ORNETTE: MADE IN AMERICA
2:30
Monday, October 7
(1985, Shirley Clarke) A visit by Ornette Coleman to his native Fort Worth (for a performance of his “Skies of America” symphony) triggers a much wider-ranging picture of the musician, reaching back to the early 60s. DCP. Approx. 85 min.
Reviews
“Ornette… is full of tantalizing stuff: formal juxtapositions, half-sketched implications, parallel experiments of image and sound. By virtue of the footage alone, it’s a valuable time capsule for anyone drawn to Mr. Coleman’s work, particularly in the two decades following the cusp of the 1960s, when his dauntless, affirming vision of free improvisation famously created a crisis of faith in jazz.”
– The New York Times
“Cause for celebration… One of the crucial revelations of Clarke’s film is the utopian aspect of Coleman’s music. The progression from a quartet to a string quartet to a symphony orchestra to a rock band is only a small part of his striving to take the music out of its original context in clubs and studios.”

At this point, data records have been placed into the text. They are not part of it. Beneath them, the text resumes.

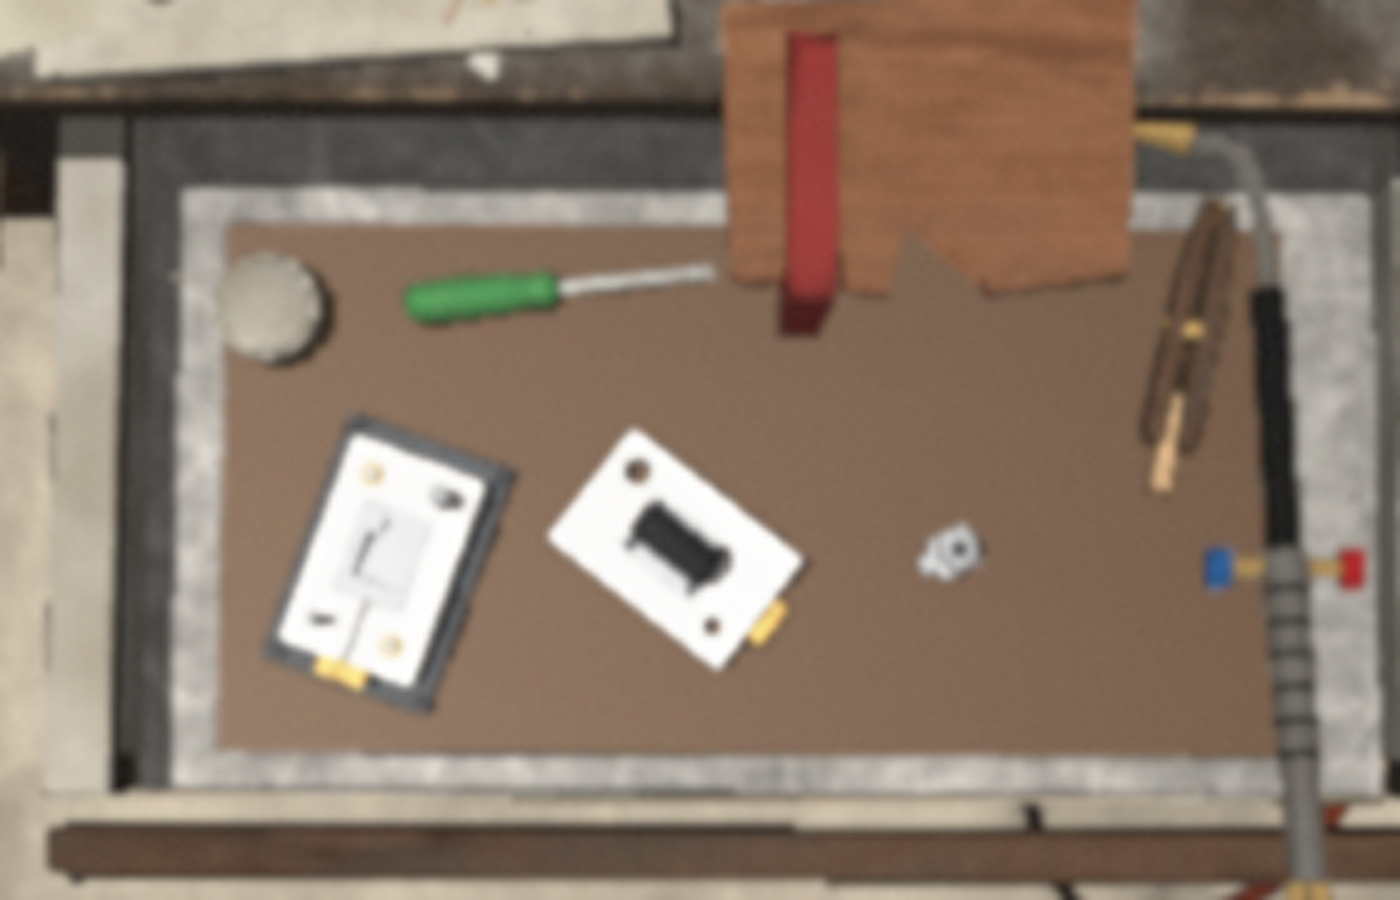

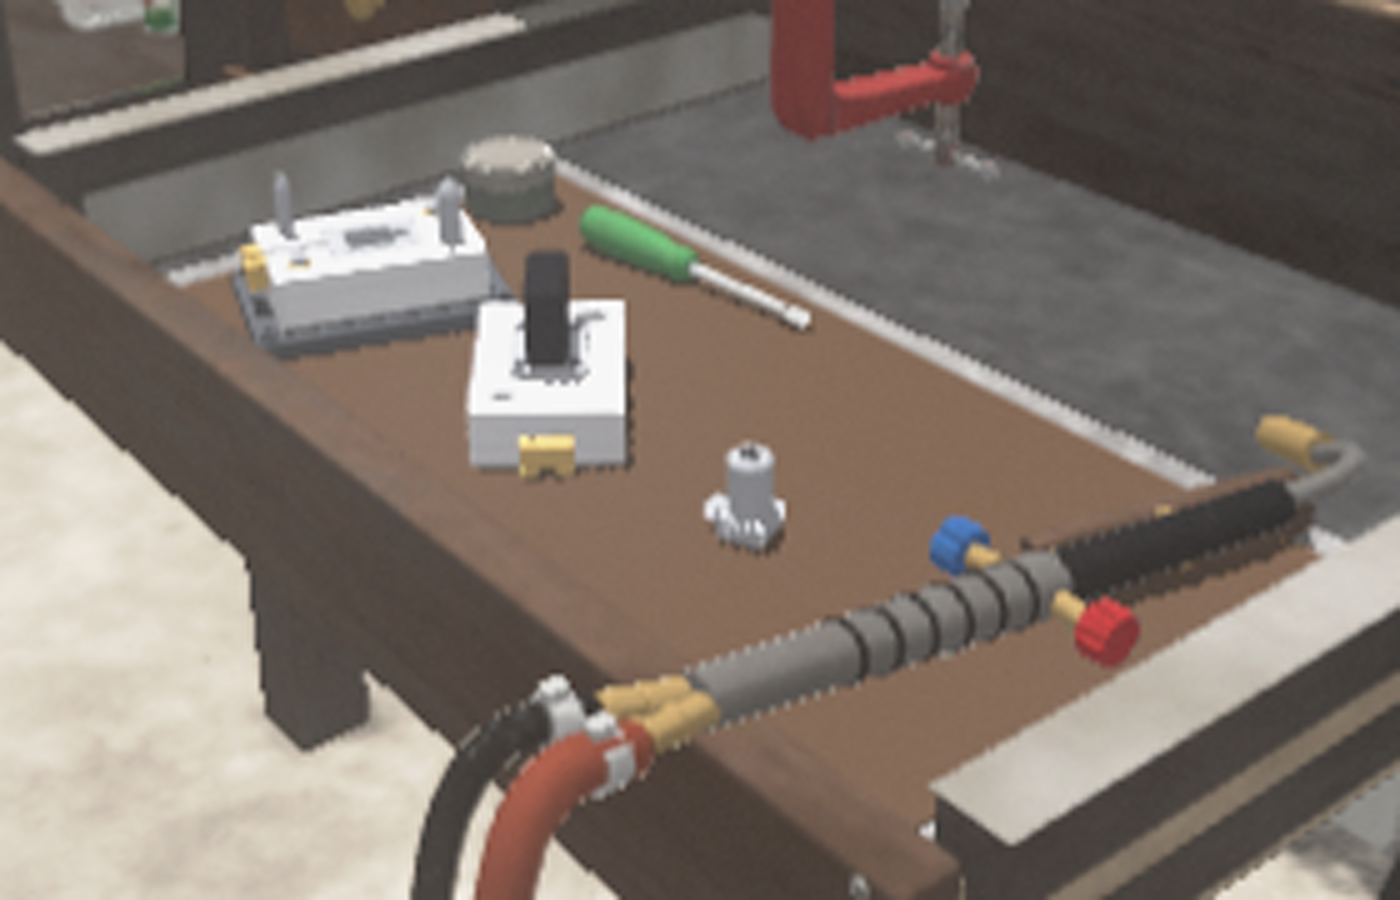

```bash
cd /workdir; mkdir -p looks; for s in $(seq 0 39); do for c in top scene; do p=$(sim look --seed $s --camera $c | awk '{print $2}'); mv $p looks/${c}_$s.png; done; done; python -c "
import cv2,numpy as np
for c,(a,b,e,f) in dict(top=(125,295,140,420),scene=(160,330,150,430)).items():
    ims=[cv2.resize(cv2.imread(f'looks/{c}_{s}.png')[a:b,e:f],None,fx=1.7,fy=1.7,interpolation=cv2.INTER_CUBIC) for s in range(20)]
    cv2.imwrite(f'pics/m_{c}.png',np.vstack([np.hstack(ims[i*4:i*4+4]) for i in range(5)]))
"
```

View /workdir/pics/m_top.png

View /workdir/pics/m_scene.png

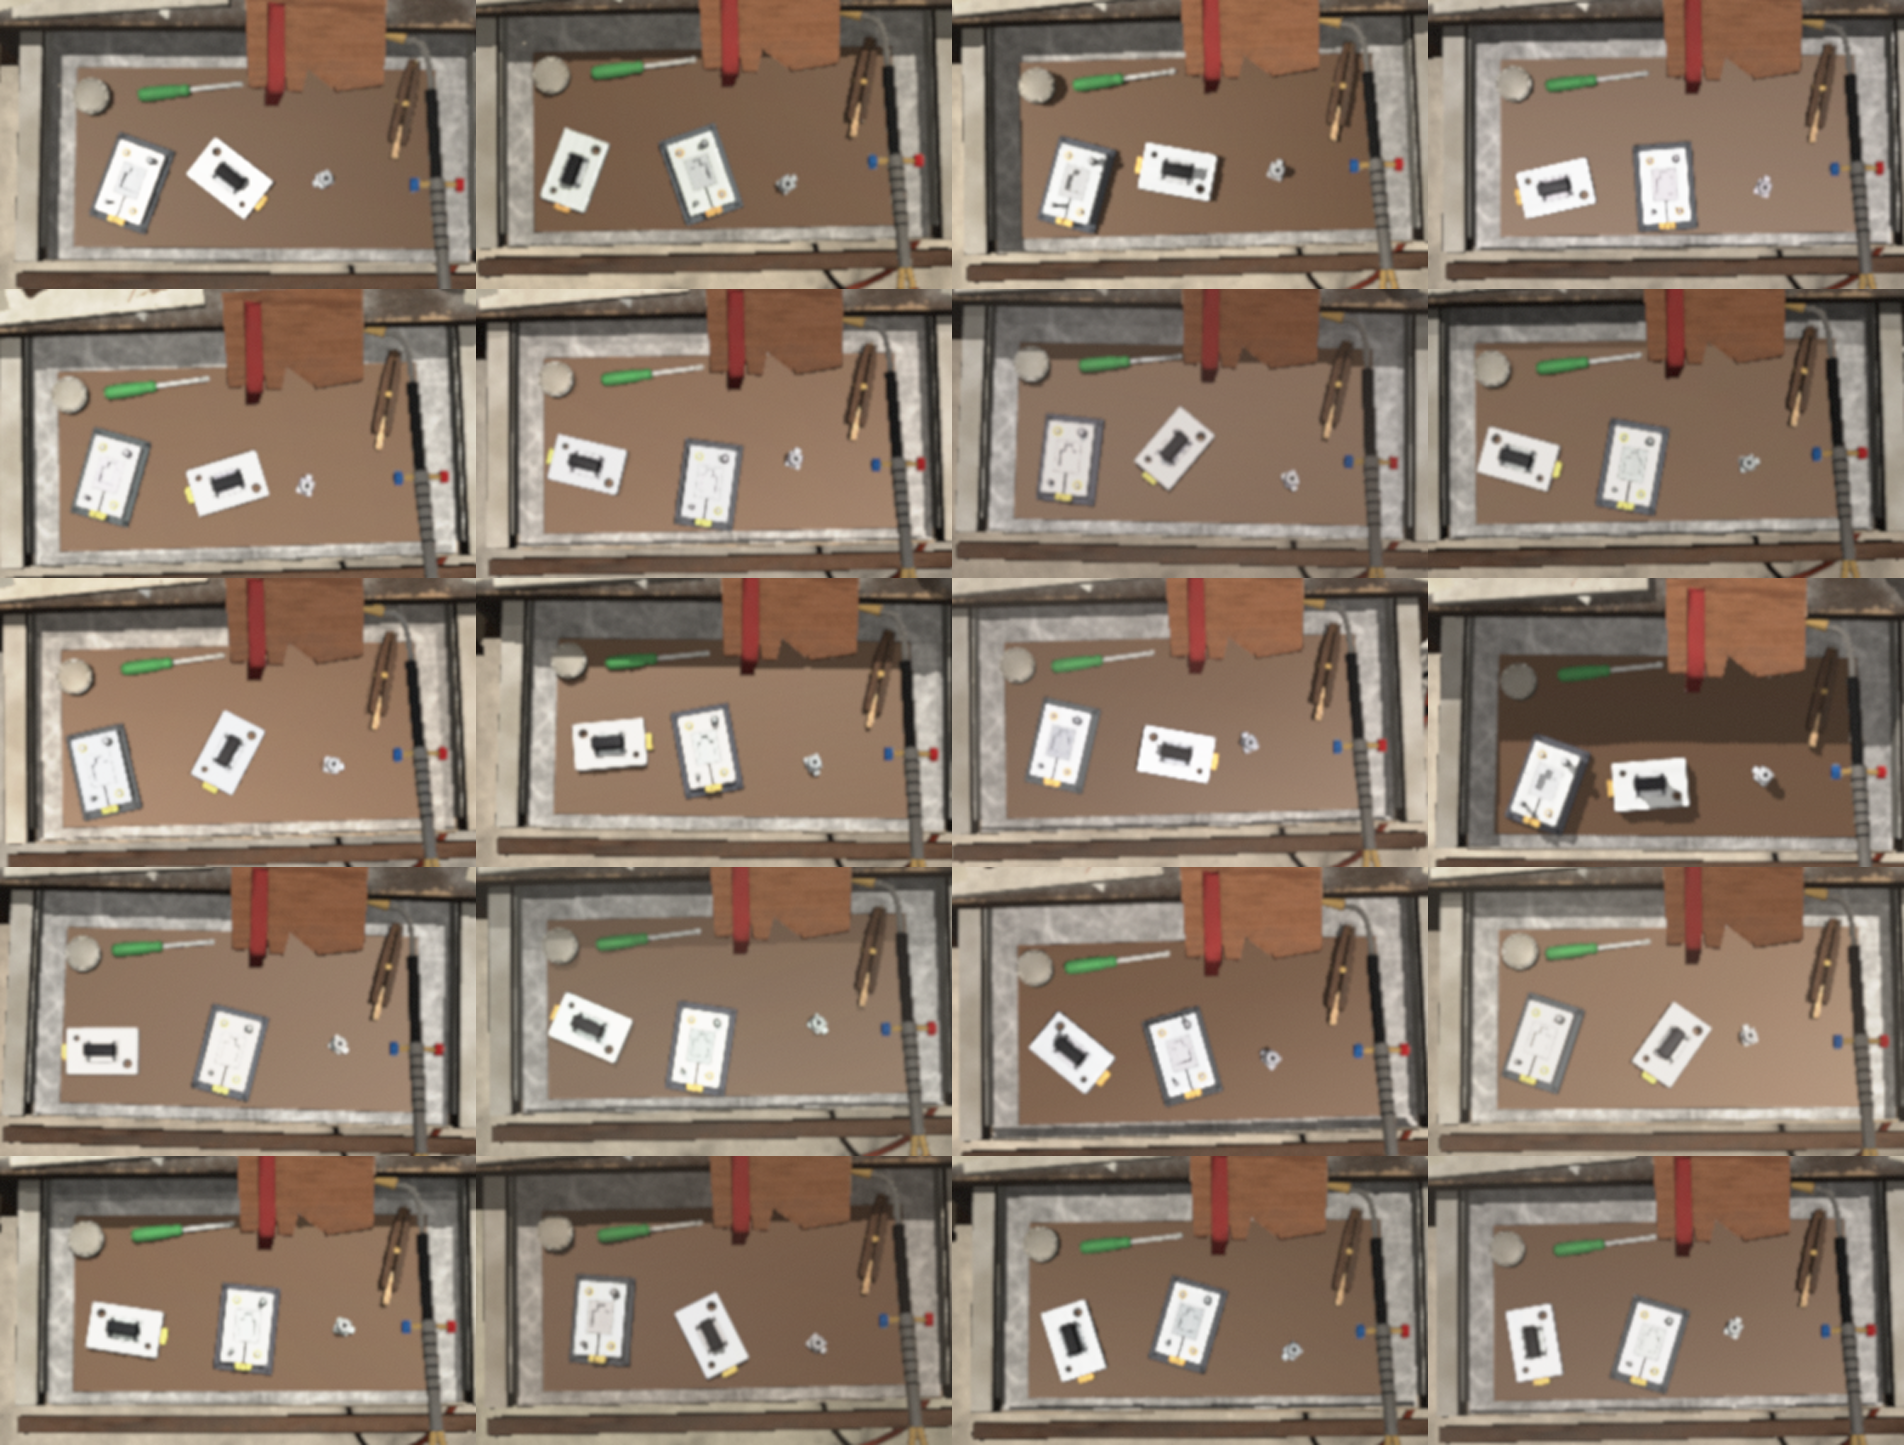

– Richard Brody, The New Yorker
“Ornette is an intricately knit series of riffs on free jazz giant Ornette Coleman, one of the greatest living artists twentieth-century modernism produced. What makes the movie thrilling beginning to end is the score that Coleman himself wrote for it, largely derived from one of his major works, Skies of America (1972), a composition for symphony orchestra and free-jazz combo.”
– Amy Taubin, Art Forum
“A really great and innovative film!”
– David Ehrenstein
“A cinematic spree that unfolds the saga of Coleman’s career while visually evoking the boundless ‘free jazz’ flights of his unpredictable music.”
– David Sterritt, Christian Science Monitor
“How can I turn emotion into knowledge? That's what I try to do with my horn.”